Louis Roederer Collection 242 MV (2017) – 1st official release

Nature was not good and this was a challenging vintage – fast and furious. Older vintage reserve wines certainly helped here, this is more aromatic than fruity, honey and smoky, hints of white chocolate. Evolves well on the palate, needs food.

Louis Roederer Collection 243 MV (2018)

Fresh, focused, bright, peeled stoned fruit, chalky, creamy brioche, delicate notes, lovely focus and mouthfeel, with some herbaceous, delicate floral notes – think fresh herb flowers and wild meadows.

Louis Roederer Collection 244 MV (2019)

Expressive on the first taste – delicate ‘Pear William’, white nectarines – the purity and freshness is immense with a fine dusting of chalk. The elegance and precision is stunning, lemon meringue, an outstanding wine.

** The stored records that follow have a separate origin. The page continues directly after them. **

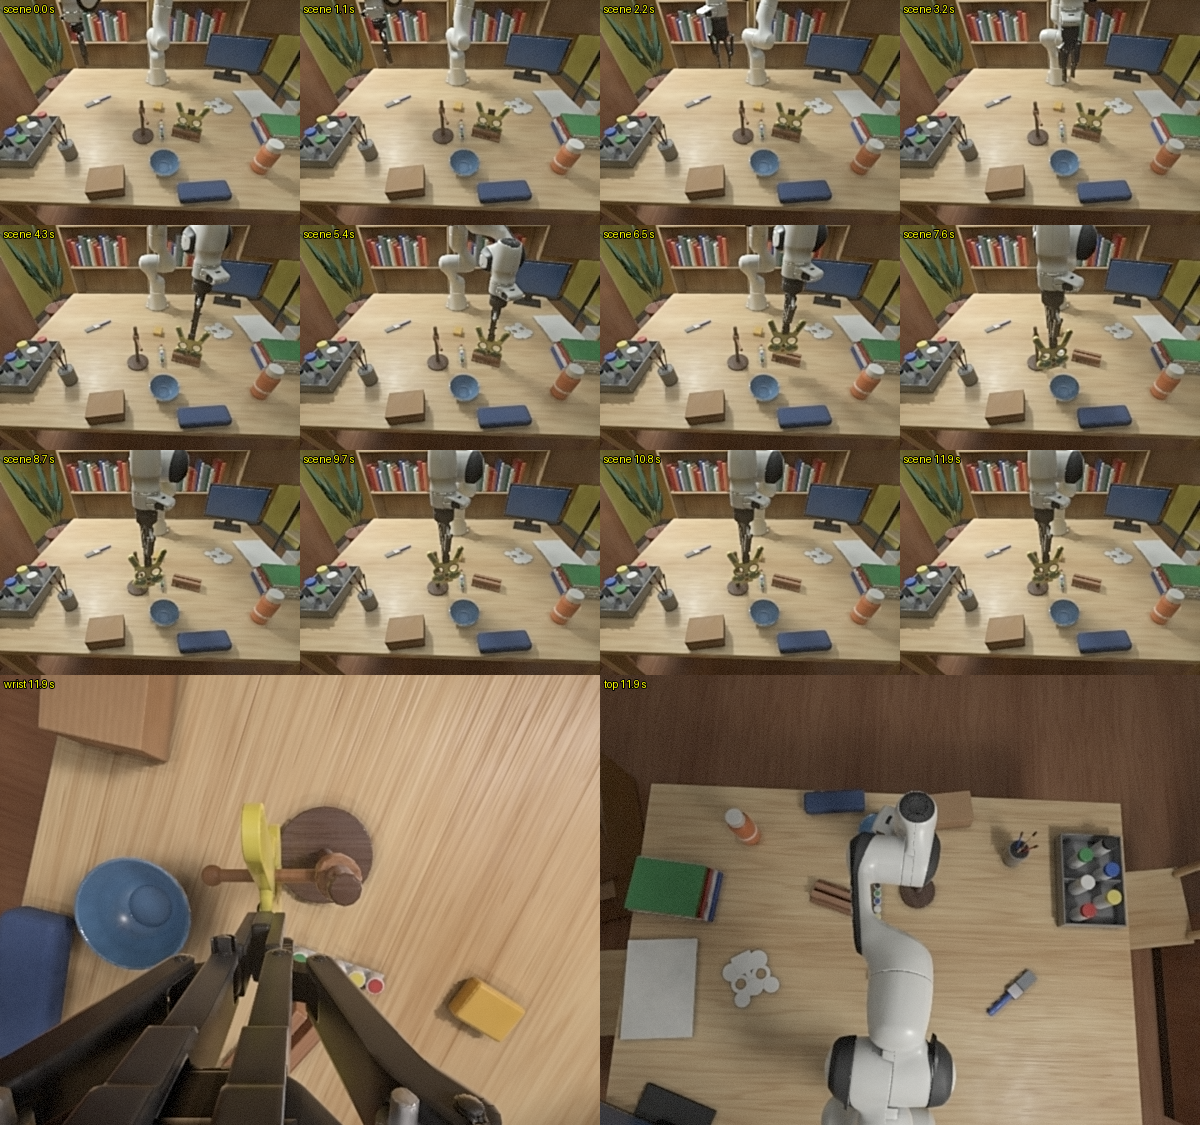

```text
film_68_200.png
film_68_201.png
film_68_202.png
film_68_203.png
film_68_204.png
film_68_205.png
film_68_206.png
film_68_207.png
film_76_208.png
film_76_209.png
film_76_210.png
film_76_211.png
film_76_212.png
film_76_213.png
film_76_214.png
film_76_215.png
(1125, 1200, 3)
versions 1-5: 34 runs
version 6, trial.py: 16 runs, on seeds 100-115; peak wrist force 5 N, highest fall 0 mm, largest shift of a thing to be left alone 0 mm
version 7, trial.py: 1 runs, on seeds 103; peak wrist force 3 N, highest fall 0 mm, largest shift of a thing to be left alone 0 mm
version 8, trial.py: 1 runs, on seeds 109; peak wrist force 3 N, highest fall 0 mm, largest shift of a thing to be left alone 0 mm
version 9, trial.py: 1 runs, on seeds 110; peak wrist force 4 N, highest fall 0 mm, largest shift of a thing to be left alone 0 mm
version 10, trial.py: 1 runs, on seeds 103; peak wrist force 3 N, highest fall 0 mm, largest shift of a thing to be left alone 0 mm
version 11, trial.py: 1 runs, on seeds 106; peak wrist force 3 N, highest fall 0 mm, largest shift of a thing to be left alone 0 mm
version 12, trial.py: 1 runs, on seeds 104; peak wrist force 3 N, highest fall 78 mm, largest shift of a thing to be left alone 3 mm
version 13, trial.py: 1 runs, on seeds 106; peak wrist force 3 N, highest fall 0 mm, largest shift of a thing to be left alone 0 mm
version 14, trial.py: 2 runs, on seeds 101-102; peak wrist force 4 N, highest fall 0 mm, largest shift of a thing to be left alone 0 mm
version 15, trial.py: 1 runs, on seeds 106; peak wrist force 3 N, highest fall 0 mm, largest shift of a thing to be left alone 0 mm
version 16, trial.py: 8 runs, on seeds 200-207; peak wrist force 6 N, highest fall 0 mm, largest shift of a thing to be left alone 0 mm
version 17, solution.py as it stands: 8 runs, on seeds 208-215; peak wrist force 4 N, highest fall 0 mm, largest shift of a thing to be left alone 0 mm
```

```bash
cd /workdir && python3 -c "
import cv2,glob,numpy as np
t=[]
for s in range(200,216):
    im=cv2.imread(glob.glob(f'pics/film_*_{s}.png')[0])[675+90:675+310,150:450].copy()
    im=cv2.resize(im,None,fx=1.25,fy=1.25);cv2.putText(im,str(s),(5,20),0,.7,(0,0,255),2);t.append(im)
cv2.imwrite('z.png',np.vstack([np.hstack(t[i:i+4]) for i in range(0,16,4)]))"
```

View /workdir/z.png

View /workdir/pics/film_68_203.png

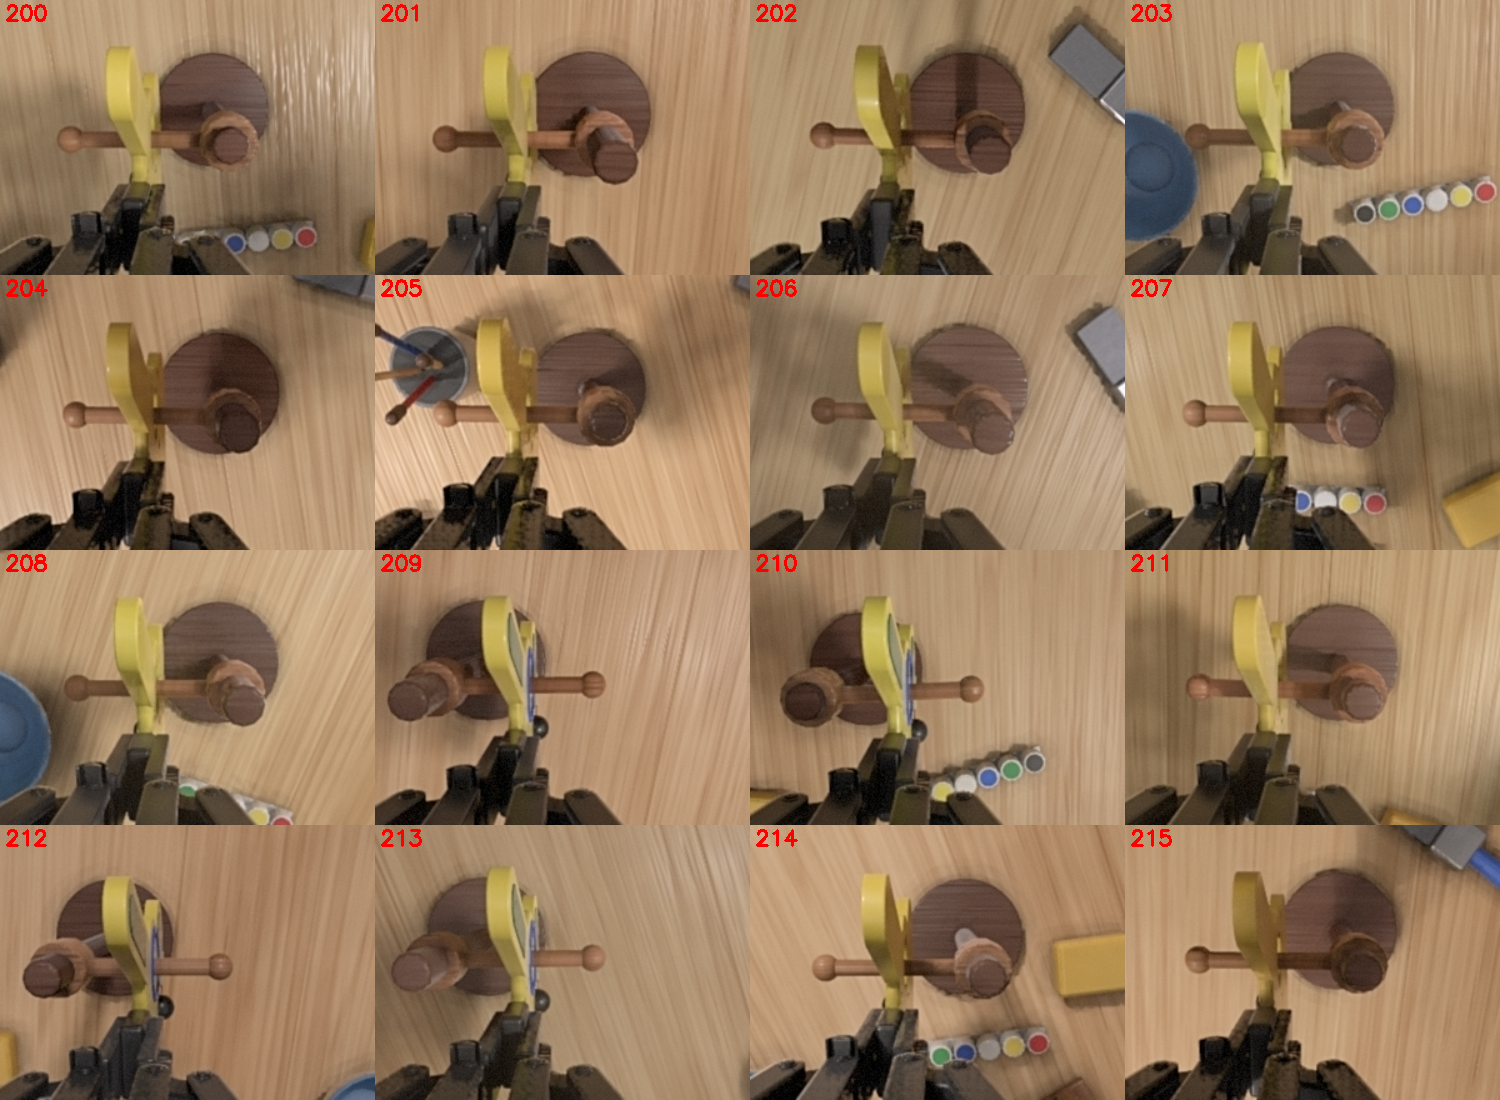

We also tasted a range of Cristal

Louis Roederer Cristal 2015

Delicate, refined but full of flavour, bright freshness with a lovely purity, a hint of mineral notes, with a background of lovely citrus acidity, (more classic like ‘08, also a ripe year). The salty finish is a classic Cristal style, the chalky nature of the soil with a low pH. The mouthfeel is immense, stunning, with a bright twinkle on the end – fresh but with that talc/chalk creamy feel -(the barrels are very lightly toasted, searching for the mineral salty saline feel). Salivating.

Louis Roederer Cristal Rose 2014

Savoury and red-fruited, cherries and redcurrants, mirabelle, spice, alive, mouth-filling excitement, flavours dance on the palate, beautiful finish, moreish, raspberry perfume lovely concentration, hints of toastiness, quince, rhubarb, purity,focused… Wow!